I admire this woman for her strength, perseverance, loyalty to family and the way she can smile and or joke around while enduring her hard life..Bless you!
@@dontrll947 I couldn't figure out if the White docs were real or satire, when I saw this I had to watch it. Don't know how I missed it when it came out. I knew the Whites were a real family, maybe hamming it up for the cameras. Glad to see this.
You need to watch "The Dancing Outlaw". It came out in 1991 and was the original. Johnny Knoxville really didn[t do these folks right with his Wild Whites of WV. The first documentary was the best. You will really like it.
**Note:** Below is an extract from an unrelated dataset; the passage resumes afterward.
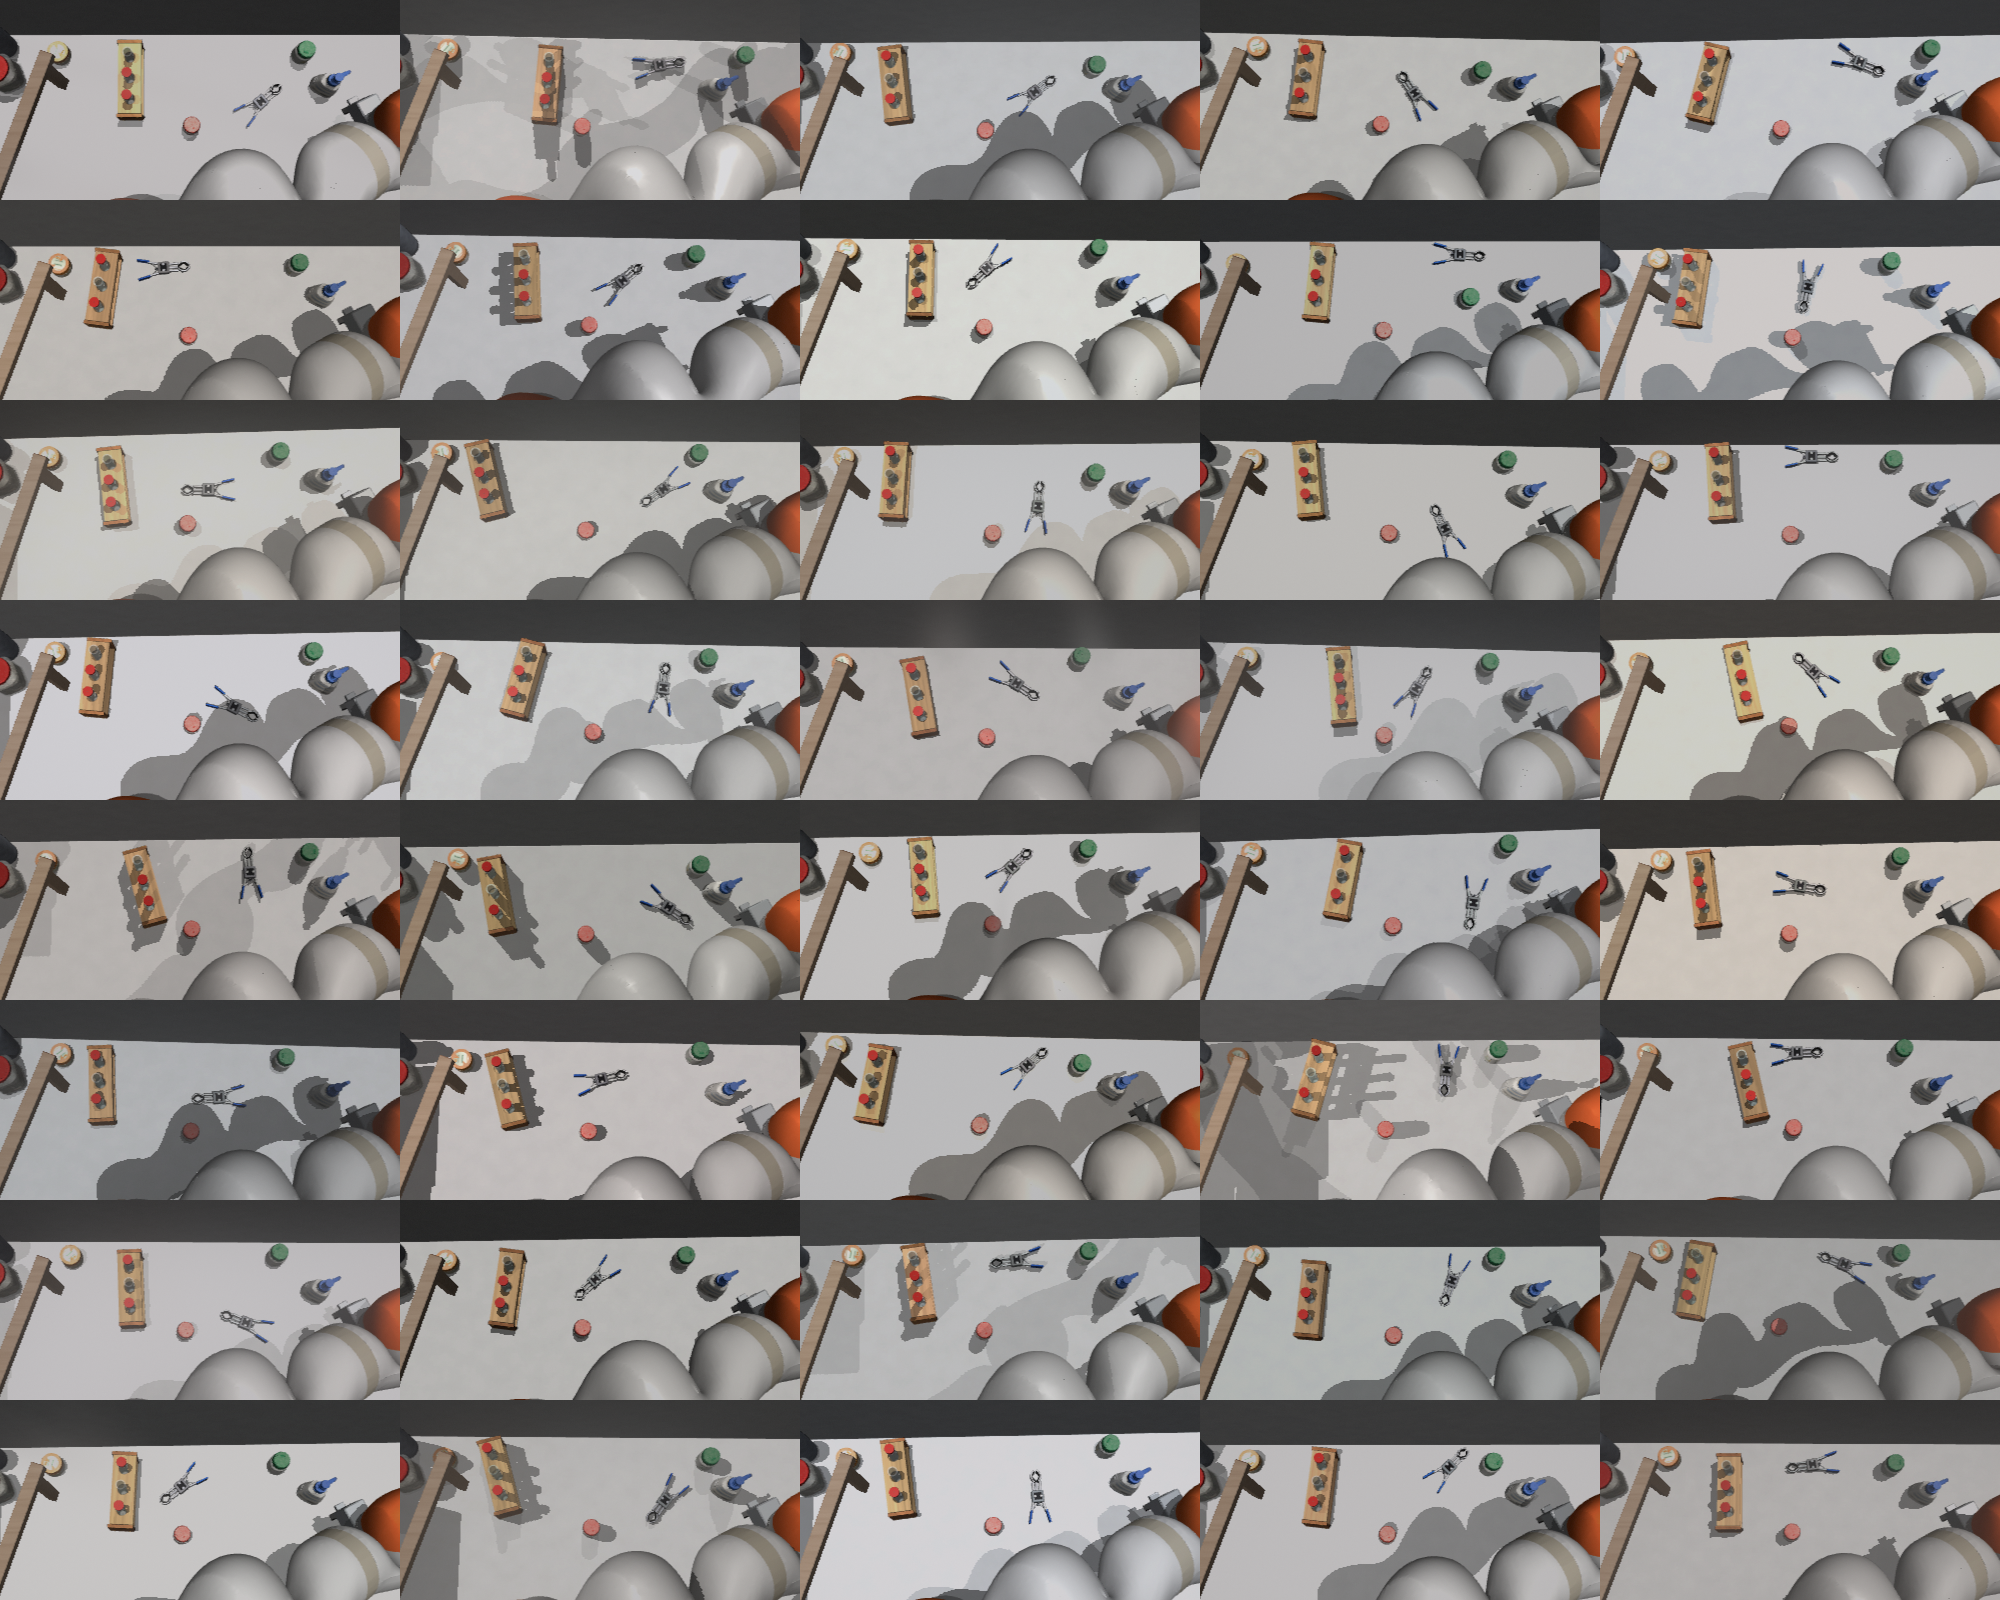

@Secret santas Manic Mandy Shes a nice elf you know come to think about it she sure did didn't she? I've seen my uncle do this on my granny's porch, she would have made him pick a switch if he threw it in her yard lmao
I also was born and raised in Boone County West Virginia. I know Mamie. A lot of people was scared of ole Mamie. I was too from the stories I heard. Until I met her. She was good to my mom. She lived at Gordon I lived in Uneeda. About 15 mins away but very very small places. She looks just like her mommy. I moved 6 years ago and now I'm in Colorado Springs. I'm glad to see this interview.
Hey do you know a little boy from boone he was about 11 in 2011? Dylan from boone county he was in foster care? I realize how small the world is lol there was a little boy when i was in foster care in WV all the staff would laugh at him bc he was from Boone... i know it's a stretch but if you know lmk...
My girlfriend and I drove up to West Virginia this AM, went straight to Boone cty, begun asking people where the Whites are, and was pointed toward Mamie’s house. After a couple knocks, she opened the door and welcomed us in. We spoke for an hour, left and returned with weed money for her and a 12-pack of Mountain Dew at her request. Truly one of the most down to Earth souls I’ve ever met, surrounded by a bada** aura. Insanely hilarious. She gave me her number and we’ll be returning tomorrow night to meet more Whites and play some games! PS: Absolutely EVERYONE we asked knew her and where to find her.
I absolutely love Mamie. I watched The Dancing Outlaw with her brother Jesco and saw him on Roseanne Barr. I always wondered what happened to the man who looked like Elvis and damn 20yrs later here comes the Wild and Wonderful Whites. Loved it. And yes I would love to meet Miss Mamie. She is so honest and real. I live in Clarksburg WV and want to meet them. Rock on Mamie. Lots of love from Clarksburg.❤
@@manvsbridge1611 no he didn't, the guys name was Stuart Baker who got fired last year for making sexist and racist comments about an article Dolly Parton did on the BLM. Jesco did a voice over for Early Cuylers DAD, GA GA Pee Pap.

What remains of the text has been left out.